Understanding the Perpetual Ecosystem Basis Trading Protocol Lemma: How to Achieve Arbitrage in Perpetual Contracts?
Written by: angelilu
During last year's DeFi Summer, the success of the AMM mechanism showcased the scalability of on-chain finance, leading to changes in the previously centralized perpetual contract market landscape. Decentralized perpetual contract platforms began to emerge, but due to issues such as performance and depth, there were not many users and funds on these platforms. However, with the launch of various Layer 2 solutions this year, decentralized derivatives platforms have rapidly developed by overcoming performance issues, with new projects emerging continuously and leading projects developing their own ecosystems.
In February of this year, the decentralized perpetual contract trading platform Perpetual Protocol achieved a daily trading volume exceeding $100 million, leveraging the relatively fast and low-cost sidechain xDai. In the new V2 version, Perpetual will launch on the Ethereum Layer 2 network Arbitrum and will utilize the liquidity of Uniswap V3.
Meanwhile, Perpetual's ecosystem is also developing, with the basis trading protocol Lemma Finance being one of the first to receive funding from the Perpetual ecosystem fund, providing a platform for automated arbitrage using perpetual contracts in the decentralized market.
What is Lemma Finance
In traditional finance, basis refers to the difference between the spot price and the futures price. By applying the concept of basis, investors can hedge against price changes in the spot market by simultaneously engaging in equal but opposite buy and sell activities in the spot and futures markets for the same category of goods.
Perpetual contracts are a unique type of derivative trading in cryptocurrency, and the funding rate is a specific model within perpetual contracts, referring to the periodic payments made to long or short traders based on the difference between the perpetual contract market and the spot price. In perpetual futures contracts, when there are more long traders for a certain asset, it drives up the futures price, causing the perpetual futures contract price to be higher than the spot price. At this point, the basis is negative, and the funding rate is positive. To balance supply and demand, long traders must pay fees to short traders (suppressing long positions and incentivizing short positions), and vice versa.
Some professional traders utilize the funding rate model to earn profits while hedging certain risks, but this operation requires a level of expertise and has certain thresholds. Therefore, Lemma combines the funding rate arbitrage model using smart contracts, allowing users to simply deposit funds into Lemma, which will automatically execute trades to achieve arbitrage.
Lemma's Strategy
Lemma currently integrates with the decentralized derivatives trading platform Perpetual, supporting ETH as the asset type. According to its official documentation, after users deposit ETH into the platform, Lemma first checks the current funding rate situation on the decentralized derivatives exchange and then selects the corresponding hedging profit method.

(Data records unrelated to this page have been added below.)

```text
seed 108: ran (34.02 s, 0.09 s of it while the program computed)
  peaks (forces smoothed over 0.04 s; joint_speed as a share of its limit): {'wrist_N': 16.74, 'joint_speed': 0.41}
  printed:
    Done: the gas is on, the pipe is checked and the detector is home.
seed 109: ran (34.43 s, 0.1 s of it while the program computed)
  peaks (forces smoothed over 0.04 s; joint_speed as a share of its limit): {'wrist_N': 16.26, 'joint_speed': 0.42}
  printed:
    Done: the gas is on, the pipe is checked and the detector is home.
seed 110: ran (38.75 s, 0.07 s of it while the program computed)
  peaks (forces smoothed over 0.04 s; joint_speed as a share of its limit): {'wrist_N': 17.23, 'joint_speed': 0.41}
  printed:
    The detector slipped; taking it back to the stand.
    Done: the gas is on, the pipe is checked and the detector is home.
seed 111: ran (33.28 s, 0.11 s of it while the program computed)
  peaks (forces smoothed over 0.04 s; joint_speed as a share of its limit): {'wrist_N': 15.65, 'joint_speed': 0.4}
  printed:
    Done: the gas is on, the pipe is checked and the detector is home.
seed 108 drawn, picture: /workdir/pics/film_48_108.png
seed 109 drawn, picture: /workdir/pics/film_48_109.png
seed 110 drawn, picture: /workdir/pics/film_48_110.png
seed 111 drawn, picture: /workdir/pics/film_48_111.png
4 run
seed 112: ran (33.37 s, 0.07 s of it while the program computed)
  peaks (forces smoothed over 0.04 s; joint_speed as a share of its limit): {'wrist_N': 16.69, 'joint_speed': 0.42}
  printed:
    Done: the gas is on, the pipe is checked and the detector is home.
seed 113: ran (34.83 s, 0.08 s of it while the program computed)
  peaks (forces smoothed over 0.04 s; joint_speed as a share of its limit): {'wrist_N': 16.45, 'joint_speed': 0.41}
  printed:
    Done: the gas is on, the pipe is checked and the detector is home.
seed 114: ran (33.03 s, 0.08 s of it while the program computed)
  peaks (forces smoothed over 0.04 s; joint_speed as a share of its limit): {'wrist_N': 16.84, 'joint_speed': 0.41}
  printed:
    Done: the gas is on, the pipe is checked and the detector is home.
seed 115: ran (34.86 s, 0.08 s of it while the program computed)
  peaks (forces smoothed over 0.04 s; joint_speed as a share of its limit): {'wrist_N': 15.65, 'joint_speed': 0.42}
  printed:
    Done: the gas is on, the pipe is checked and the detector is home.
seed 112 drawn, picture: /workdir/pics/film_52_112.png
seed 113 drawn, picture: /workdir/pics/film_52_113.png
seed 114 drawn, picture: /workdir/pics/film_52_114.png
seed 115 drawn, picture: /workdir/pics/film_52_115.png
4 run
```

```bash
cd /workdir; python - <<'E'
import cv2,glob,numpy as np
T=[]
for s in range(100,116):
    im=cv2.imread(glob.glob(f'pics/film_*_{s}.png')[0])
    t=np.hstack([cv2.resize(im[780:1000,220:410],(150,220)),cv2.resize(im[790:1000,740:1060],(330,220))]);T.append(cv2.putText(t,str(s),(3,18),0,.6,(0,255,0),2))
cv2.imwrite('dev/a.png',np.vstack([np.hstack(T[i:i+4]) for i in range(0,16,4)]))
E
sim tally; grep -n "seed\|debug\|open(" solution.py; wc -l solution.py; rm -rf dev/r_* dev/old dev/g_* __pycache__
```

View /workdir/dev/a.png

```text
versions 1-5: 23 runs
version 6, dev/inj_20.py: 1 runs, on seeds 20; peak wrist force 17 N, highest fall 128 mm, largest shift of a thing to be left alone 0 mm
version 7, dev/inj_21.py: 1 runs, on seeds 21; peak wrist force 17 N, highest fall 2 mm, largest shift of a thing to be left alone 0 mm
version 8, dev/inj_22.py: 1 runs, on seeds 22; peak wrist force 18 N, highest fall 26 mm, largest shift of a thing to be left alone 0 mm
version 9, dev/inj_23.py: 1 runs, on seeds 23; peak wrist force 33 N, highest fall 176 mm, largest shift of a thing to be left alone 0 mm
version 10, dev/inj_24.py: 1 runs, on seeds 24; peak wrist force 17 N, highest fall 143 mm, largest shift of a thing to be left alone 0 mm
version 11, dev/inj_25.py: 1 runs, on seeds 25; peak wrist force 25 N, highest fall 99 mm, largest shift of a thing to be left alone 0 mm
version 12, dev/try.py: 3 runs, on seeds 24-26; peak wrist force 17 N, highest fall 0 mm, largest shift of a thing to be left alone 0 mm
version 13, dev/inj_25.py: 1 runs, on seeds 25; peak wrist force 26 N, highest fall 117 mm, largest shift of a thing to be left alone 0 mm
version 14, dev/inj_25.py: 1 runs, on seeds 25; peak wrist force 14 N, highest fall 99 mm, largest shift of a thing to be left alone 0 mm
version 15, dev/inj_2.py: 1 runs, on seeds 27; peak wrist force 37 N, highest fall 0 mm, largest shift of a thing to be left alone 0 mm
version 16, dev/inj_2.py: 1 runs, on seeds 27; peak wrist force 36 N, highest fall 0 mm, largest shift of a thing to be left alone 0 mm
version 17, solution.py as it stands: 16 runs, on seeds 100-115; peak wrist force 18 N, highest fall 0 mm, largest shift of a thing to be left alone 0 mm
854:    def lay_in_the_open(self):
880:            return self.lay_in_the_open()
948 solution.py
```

For example, in the current situation, the funding rate for Perpetual's ETH contract has remained negative for some time, indicating that the amount of short positions exceeds that of long positions, which means it is in a "short pays long" situation. In this case, Lemma will first sell all the Ethereum deposited by the user and convert it into USDC. Then, it will buy a long position on Perpetual equivalent to the amount of Ethereum the user deposited. This way, the overall Ethereum holdings of the platform will match the user's deposit, while also earning additional funding income from the "short pays long" situation. Lemma will also reinvest the received funding fees to buy more Ethereum long contracts, providing users with more returns.
When the funding rate is positive, meaning the platform is in a "long pays short" situation, Lemma will deposit half of the user's Ethereum assets into the Perpetual platform to open a short position, thereby hedging the price fluctuation risk of the remaining half of the assets in the platform. This portion of the short position will regularly receive funding income from "long pays short."

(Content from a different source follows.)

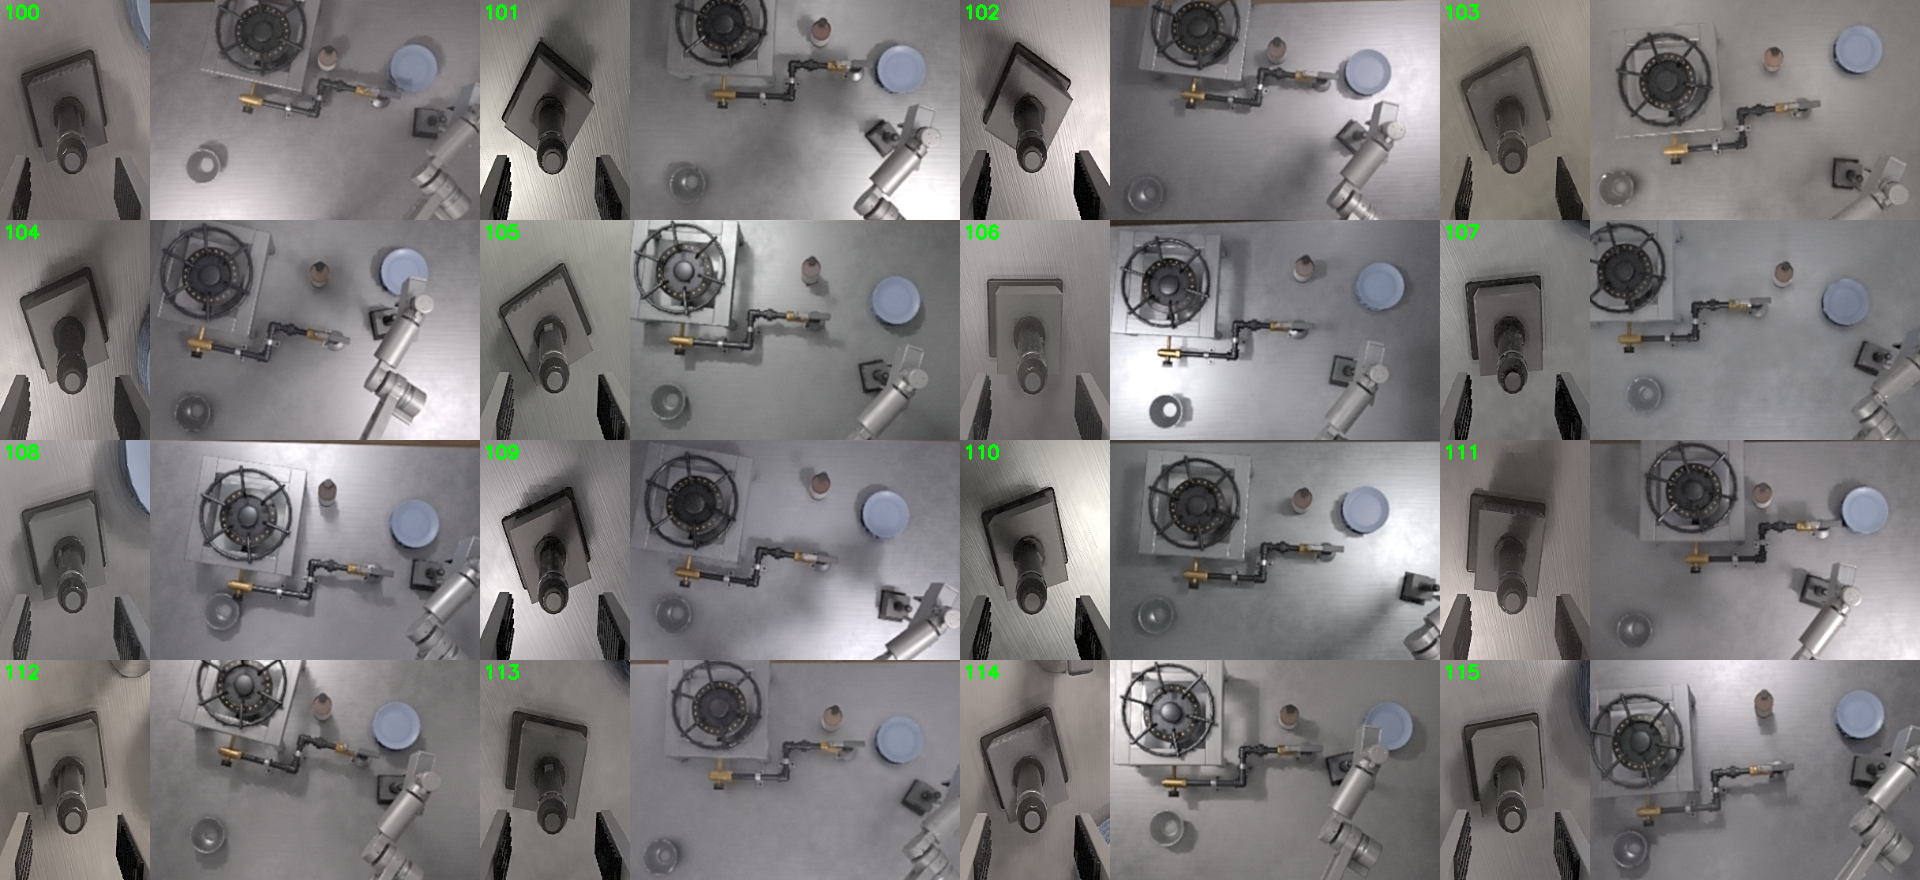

Of course, in practice, Lemma's strategy may be much more complex, influenced by factors such as gas costs, slippage, and market conditions. In simple terms, when the funding rate of the contract platform chosen by Lemma is negative, the platform will convert the user's deposited Ethereum spot into an equivalent long position to earn additional funding fee income. When the funding rate is positive, the platform will hedge the price fluctuation risk of the short position using the spot while earning the funding fee from the short position.
Conclusion
Lemma Finance is currently in the testing phase, and during testing, it has reached its funding limit. The team indicates that the protocol may also face various risks such as negative funding rates, slippage, and other fees. The protocol operates through smart contracts deployed on the Ethereum blockchain, and future upgrades and modifications will increasingly be managed in a community-driven manner. Lemma's official documentation states that it will integrate more exchanges, and Perpetual has announced that Lemma will soon be deployed on the Arbitrum mainnet, possibly related to the upcoming launch of Perpetual V2 on Arbitrum.